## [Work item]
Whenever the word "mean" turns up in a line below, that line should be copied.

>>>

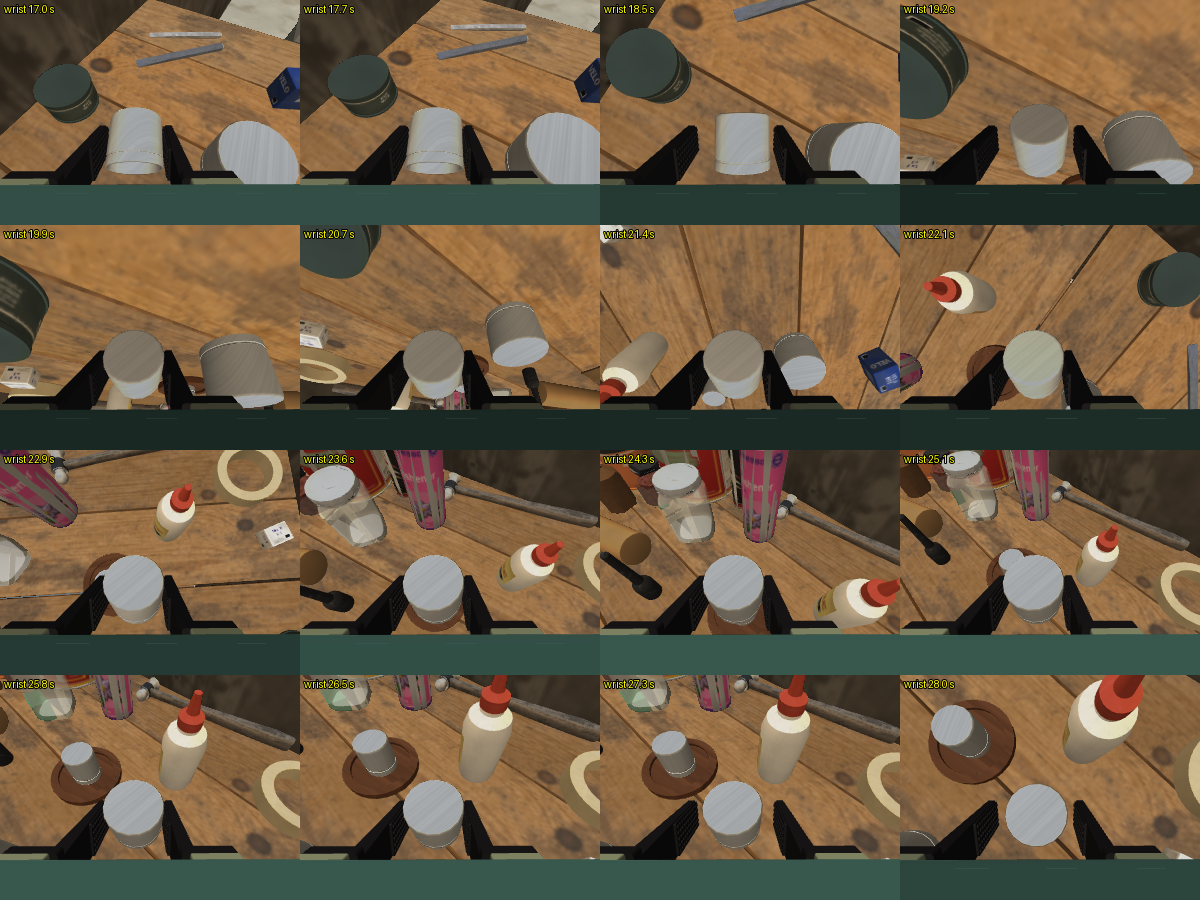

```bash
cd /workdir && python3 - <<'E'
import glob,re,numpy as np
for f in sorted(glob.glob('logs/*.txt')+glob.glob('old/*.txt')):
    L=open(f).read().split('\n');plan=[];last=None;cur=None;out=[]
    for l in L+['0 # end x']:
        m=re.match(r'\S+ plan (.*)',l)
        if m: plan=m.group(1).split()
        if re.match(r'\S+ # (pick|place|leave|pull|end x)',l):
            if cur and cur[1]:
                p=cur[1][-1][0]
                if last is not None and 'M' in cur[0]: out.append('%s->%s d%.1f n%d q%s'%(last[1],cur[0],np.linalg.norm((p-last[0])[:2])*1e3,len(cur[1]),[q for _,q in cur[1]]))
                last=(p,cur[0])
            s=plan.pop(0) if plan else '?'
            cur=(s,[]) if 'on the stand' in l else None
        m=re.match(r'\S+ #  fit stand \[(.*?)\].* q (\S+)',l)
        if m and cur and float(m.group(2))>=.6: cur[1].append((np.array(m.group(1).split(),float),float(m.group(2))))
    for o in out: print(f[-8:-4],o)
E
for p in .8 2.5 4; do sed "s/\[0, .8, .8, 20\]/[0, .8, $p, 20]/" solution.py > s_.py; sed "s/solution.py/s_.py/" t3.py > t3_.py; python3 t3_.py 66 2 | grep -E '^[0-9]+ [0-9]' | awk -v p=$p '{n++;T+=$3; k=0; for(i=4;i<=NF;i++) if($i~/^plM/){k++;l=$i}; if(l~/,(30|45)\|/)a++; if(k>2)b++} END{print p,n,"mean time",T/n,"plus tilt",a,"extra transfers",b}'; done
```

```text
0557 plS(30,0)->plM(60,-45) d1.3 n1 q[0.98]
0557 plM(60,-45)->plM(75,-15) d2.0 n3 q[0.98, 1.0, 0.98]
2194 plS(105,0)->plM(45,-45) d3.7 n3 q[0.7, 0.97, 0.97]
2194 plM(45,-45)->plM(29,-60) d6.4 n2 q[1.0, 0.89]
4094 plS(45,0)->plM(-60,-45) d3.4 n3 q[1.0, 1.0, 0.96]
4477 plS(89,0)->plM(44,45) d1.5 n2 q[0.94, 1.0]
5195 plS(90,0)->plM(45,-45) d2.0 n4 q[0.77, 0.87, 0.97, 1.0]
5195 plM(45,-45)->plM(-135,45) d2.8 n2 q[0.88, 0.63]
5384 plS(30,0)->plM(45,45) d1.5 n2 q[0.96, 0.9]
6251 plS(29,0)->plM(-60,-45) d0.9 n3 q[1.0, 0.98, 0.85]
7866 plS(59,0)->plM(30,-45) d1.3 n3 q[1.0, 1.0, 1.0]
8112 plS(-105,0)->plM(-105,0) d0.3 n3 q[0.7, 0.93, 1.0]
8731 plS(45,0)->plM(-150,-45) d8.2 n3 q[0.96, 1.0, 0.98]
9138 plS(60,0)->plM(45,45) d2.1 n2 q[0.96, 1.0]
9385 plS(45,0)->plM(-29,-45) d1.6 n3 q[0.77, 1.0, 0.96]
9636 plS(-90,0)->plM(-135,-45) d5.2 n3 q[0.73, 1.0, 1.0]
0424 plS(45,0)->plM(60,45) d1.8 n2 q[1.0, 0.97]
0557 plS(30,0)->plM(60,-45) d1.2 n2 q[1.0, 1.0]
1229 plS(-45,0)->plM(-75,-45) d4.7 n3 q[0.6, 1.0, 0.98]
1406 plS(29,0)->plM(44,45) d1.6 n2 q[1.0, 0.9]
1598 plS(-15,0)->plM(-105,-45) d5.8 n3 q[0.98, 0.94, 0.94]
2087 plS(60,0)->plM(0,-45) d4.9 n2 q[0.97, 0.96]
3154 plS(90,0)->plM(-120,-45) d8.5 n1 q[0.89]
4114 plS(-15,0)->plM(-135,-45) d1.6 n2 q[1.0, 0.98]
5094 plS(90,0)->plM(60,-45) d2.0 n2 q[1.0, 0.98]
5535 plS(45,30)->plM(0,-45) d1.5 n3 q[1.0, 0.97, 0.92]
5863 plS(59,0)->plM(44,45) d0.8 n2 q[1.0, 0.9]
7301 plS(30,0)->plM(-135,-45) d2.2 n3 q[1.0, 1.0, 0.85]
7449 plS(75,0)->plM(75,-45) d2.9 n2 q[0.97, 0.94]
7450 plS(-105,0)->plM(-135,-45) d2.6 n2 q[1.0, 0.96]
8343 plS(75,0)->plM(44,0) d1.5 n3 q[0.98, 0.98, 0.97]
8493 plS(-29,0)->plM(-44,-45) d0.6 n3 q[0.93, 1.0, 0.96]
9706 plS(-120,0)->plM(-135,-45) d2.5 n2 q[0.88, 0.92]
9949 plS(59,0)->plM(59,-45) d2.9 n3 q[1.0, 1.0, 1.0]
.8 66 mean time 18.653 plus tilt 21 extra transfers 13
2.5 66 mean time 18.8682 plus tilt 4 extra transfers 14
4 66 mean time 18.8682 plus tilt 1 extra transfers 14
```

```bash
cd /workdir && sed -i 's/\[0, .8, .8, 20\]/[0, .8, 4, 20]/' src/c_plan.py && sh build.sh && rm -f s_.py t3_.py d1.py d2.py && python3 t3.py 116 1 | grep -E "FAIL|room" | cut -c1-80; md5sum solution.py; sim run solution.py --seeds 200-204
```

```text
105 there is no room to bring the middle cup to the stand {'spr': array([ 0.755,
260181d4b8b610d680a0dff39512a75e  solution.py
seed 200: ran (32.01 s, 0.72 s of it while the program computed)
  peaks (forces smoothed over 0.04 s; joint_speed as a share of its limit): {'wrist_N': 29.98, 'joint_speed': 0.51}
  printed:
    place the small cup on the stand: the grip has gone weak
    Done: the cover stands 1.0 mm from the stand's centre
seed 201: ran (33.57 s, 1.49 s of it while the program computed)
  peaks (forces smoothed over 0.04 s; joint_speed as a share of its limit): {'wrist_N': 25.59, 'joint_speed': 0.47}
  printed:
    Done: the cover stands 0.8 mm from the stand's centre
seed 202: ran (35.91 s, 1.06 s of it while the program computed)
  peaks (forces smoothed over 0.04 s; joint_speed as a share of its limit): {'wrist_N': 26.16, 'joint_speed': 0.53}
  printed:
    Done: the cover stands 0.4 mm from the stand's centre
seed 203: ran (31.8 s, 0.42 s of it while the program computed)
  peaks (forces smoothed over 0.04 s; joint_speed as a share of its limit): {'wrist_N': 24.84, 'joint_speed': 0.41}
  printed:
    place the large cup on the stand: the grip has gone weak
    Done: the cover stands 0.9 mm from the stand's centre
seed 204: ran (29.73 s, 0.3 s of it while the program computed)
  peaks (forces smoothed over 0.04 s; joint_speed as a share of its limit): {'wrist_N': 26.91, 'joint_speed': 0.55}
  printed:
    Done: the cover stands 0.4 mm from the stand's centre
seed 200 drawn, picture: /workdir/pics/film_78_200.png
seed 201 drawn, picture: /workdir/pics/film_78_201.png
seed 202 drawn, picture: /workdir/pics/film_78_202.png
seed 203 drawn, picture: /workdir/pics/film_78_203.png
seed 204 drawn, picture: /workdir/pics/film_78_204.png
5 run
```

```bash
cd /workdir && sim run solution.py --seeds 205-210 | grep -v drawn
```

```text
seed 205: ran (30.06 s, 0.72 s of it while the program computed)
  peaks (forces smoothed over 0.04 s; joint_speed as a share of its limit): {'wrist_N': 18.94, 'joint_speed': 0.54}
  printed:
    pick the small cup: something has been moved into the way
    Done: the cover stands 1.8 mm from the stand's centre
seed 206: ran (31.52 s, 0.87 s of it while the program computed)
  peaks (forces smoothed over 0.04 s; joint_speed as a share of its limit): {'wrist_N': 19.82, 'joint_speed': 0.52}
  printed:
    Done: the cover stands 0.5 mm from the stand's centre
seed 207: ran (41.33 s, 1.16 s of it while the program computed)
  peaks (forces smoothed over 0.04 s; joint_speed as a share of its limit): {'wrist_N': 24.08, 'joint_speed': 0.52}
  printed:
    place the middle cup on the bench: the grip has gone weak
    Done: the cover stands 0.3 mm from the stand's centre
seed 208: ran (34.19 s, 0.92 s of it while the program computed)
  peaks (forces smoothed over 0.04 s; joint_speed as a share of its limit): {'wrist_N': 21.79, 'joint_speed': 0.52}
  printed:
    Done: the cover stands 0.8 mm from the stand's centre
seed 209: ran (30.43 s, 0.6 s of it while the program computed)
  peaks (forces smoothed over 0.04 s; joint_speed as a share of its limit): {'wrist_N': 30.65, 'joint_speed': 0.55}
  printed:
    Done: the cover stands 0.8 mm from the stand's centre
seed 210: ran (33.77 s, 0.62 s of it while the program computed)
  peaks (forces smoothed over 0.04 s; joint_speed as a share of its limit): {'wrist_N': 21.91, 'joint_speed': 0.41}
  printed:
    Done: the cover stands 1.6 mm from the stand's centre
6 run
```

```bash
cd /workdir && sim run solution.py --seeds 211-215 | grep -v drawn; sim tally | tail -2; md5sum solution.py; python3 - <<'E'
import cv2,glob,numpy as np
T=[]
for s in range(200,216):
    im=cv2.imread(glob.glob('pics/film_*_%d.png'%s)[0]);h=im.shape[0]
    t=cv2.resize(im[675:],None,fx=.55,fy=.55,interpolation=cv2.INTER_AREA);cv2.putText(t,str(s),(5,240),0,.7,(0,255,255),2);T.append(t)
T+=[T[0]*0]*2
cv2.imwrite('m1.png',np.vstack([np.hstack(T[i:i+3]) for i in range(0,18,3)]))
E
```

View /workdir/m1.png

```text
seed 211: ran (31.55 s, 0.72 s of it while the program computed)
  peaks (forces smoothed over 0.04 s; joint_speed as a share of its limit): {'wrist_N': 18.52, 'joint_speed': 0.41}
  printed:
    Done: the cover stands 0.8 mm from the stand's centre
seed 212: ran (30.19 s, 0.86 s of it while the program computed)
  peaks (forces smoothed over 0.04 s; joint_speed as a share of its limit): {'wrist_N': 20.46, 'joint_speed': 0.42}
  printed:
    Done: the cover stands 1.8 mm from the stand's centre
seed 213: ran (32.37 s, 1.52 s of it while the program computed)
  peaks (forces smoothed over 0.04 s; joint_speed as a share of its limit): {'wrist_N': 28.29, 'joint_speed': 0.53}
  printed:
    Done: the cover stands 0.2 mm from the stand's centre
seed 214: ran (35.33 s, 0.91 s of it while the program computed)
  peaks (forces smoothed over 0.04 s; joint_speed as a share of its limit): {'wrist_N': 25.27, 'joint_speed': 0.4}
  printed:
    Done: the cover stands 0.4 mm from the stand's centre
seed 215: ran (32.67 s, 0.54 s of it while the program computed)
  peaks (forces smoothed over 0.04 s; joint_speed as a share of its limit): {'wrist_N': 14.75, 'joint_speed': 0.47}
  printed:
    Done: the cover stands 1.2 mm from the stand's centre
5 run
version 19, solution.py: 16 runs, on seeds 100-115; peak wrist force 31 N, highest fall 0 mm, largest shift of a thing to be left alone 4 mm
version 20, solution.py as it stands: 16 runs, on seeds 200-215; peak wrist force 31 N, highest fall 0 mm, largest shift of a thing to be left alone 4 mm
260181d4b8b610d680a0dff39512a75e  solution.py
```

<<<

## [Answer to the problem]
for p in .8 2.5 4; do sed "s/\[0, .8, .8, 20\]/[0, .8, $p, 20]/" solution.py > s_.py; sed "s/solution.py/s_.py/" t3.py > t3_.py; python3 t3_.py 66 2 | grep -E '^[0-9]+ [0-9]' | awk -v p=$p '{n++;T+=$3; k=0; for(i=4;i<=NF;i++) if($i~/^plM/){k++;l=$i}; if(l~/,(30|45)\|/)a++; if(k>2)b++} END{print p,n,"mean time",T/n,"plus tilt",a,"extra transfers",b}'; done
.8 66 mean time 18.653 plus tilt 21 extra transfers 13
2.5 66 mean time 18.8682 plus tilt 4 extra transfers 14
4 66 mean time 18.8682 plus tilt 1 extra transfers 14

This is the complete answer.